Tuesday, December 22, 2009

Don we now our gay apparel


1. "No, that's not a Yule Log in my pocket, and I am happy to see you."

2. The evening started romantically, but would end in the emergency room with a painful and delicate pinecone extraction.

3. "Come on, stop fussing with the tree and watch Twilight on Blu-Ray with me."

4. "Not a creature was stirring, not even a gerbil. I told you it was too tight in there."

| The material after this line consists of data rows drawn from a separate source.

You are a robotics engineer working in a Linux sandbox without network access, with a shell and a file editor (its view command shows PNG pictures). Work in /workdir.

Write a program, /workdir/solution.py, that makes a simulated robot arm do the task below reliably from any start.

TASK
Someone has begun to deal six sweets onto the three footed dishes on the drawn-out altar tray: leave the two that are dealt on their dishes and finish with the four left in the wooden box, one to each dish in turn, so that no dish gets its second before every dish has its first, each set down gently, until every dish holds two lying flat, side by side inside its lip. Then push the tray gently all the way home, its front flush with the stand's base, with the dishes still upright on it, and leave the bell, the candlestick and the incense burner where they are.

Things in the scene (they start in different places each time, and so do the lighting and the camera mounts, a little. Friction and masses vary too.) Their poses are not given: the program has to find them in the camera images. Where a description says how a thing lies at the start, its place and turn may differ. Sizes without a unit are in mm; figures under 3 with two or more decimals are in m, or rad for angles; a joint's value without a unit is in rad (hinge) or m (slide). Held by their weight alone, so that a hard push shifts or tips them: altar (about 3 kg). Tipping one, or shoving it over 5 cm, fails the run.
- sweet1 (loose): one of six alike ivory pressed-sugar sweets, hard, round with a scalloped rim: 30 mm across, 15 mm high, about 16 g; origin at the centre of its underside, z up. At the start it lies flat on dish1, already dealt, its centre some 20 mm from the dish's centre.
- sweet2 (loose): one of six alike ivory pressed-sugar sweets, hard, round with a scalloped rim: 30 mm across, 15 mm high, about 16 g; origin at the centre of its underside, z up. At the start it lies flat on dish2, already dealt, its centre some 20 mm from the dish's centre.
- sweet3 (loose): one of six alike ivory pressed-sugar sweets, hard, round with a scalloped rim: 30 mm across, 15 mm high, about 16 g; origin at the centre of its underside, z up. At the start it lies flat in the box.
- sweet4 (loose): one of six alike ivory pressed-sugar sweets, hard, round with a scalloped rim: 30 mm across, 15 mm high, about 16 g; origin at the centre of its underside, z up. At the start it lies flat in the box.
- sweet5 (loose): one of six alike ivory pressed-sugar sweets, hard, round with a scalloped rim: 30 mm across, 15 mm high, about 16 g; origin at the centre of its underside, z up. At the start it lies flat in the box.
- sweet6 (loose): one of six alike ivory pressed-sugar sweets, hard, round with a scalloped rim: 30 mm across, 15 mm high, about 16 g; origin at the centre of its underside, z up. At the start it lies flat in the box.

5. Safest bet in the world: Neither one of these guys watched the Giants stomp the Deadskins last night.

Best of molson
Hey! That's not a stocking you are stuffing.

Best of Matt the K
Bobby was such a narcissist, he asked for himself for Christmas.

Best of Army of Dad
Everytime a bell rings in the house a fairy gets rimmed.

Best of Army of Dad
Barney Frank: All I want for Crhistmas is my two twink fags, my two twink fags...

Best of Submariner
Wonder-Twin powers; Activate!

"Shape of a Twink"
"Form of a Twink"

Best of GregMan
"Todd, tell me again how well-hung my ornaments are!"

Best of GregMan
Dancer and Prancer trim the tree.

Best of dadoctah
"Say it again for me: 'I don't want to make toys; I want to be a dentist!'"

Best of sonicfrog
Johnny Storm's "Flame-On" Christmas!

Best of racerboy
Remember, now: the safe word is, "yule log."

38 comments:

Anonymous said...

"Here, hangs these balls."

Vinney

dadoctah said...

"Tonight, what say *you* be Currier and I'll be Ives?"

Mr. Hankey said...

"Don we now our gay apparel?"

blue said...

let's curl up by the fire, look at naked pictures of Obama and Hope we never Change!!

paul said...

When you're done with the tree, go try on the boots I gave you....

molson said...

Hey! That's not a stocking you are stuffing.

Matt the K said...

Yeah. I get it, Bobby...you're a flamer. Funny. Now turn around and give me some sugar!

Army of Dad said...

Brokeback Christmas.

Army of Dad said...

"Hey sugar, wanna play Mr. and Mrs Claus again?"

Matt the K said...

What DO you get those gay twins who already have everything for Christmas?

Submariner said...

C'mon, Santa; I really have been a "bad little elf..."

Matt the K said...

Bobby was such a narcissist, he asked for himself for Christmas.

Army of Dad said...

What a flamer.

Matt the K said...

Yes, we all ask for good will and brotherly love for Christmas, but sheesh!

Submariner said...

V. the K. said...
Safest bet in the world: Neither one of these guys watched the Giants stomp the Deadskins last night.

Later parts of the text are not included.